‘No time to slack off’
With COVID cases on the rise in all 50 states, health experts are concerned of a new wave of infections brought on by the Delta variant, which accounts for 70% of new infections in Wisconsin.
In Monroe County, COVID case numbers have been pretty steady, averaging 10 to 20 a week, a far cry from the 50 to 60 cases a day the health department was seeing from November through January, when county hit a one-day high of 93 cases.
Tiffany Giesler, Monroe County Health Department director/health officer, attributes the decline in cases to the protection provided by the vaccines. She said the cases she’s seeing now are in unvaccinated people.
There are four “breakthrough” cases being investigated in Monroe County. Those are cases where the individual has been vaccinated and has contracted COVID. Still, the vaccine appears to provide a level of protection in those cases.

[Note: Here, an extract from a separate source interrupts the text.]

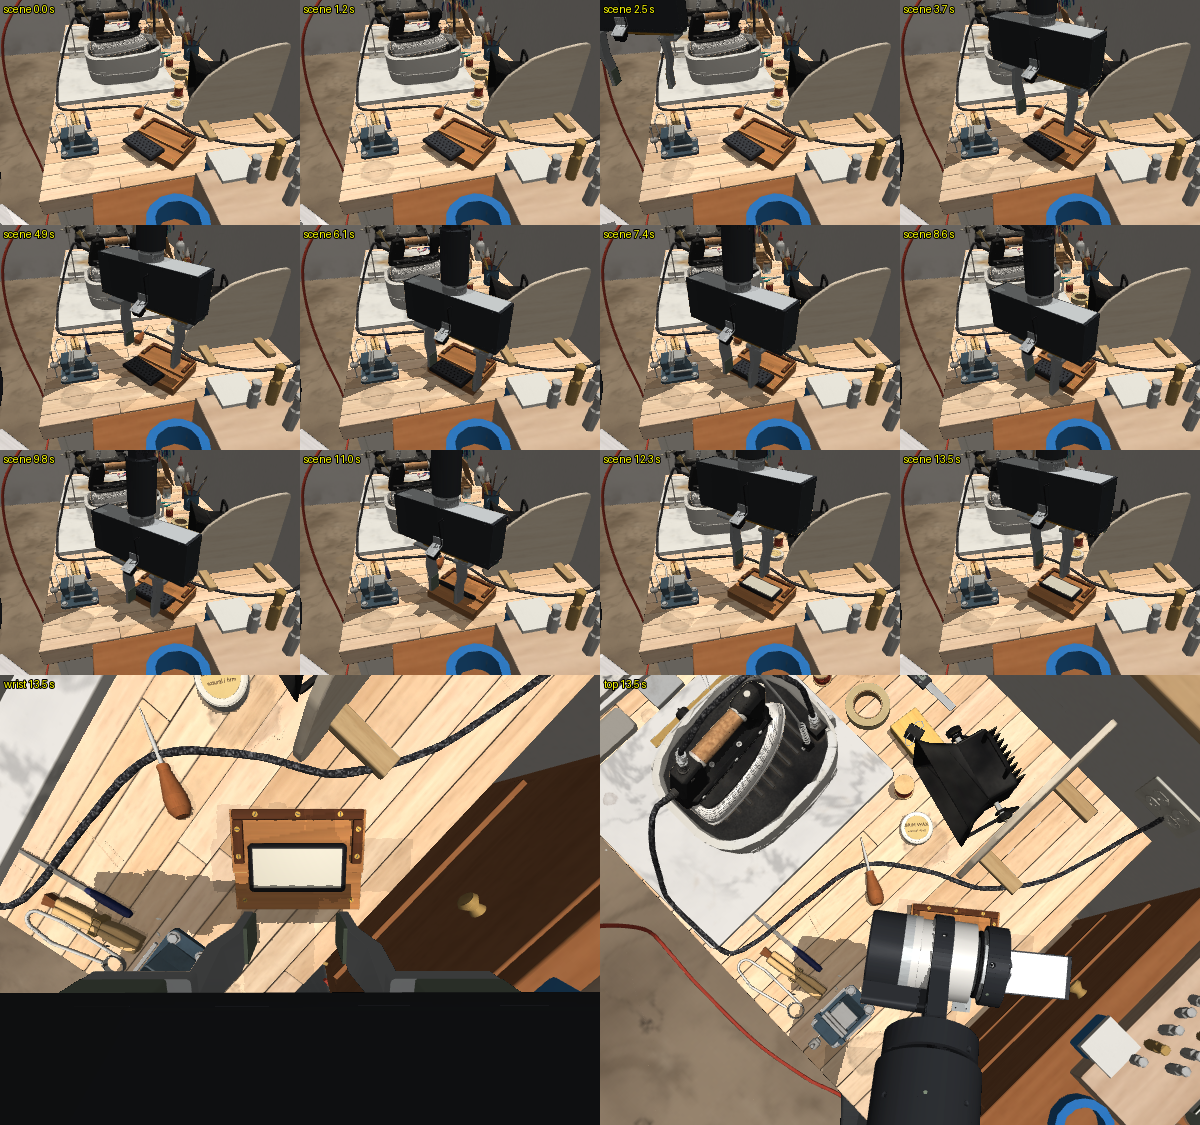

“The individuals who have been vaccinated do have much milder cases than what appears to be happening with our unvaccinated population,” said Giesler.
And while vaccinations are the best protection against COVID, Giesler said there is a lot of reluctance among Monroe County residents to get the shot.
In Wisconsin, 48.9% of the population has been fully vaccinated. In Monroe County that number is 37.9%.
According to statistics from the Wisconsin Department of Health Services, among its neighbors, Monroe County is on the lower end of vaccination rates. La Crosse County is at 57%, Trempealeau County is at 54%, Jackson and Juneau counties are at 40% and Vernon County is at 46%. Dane County leads the state with a vaccination rate of 67%.
Geisler said the health department is trying to make it convenient for people to get the shot, making it available at its facility in downtown Sparta for anybody who wants one. The department also has held educational sessions to give people the facts on the vaccine.
“We do have a large hesitation here,” she said.
The Delta variant, which is more transmissible than any of the other COVID strains, is wreaking havoc in states like Florida and California. Geisler points out that California just went back to masking indoors because of the high transmissibility of the Delta variant.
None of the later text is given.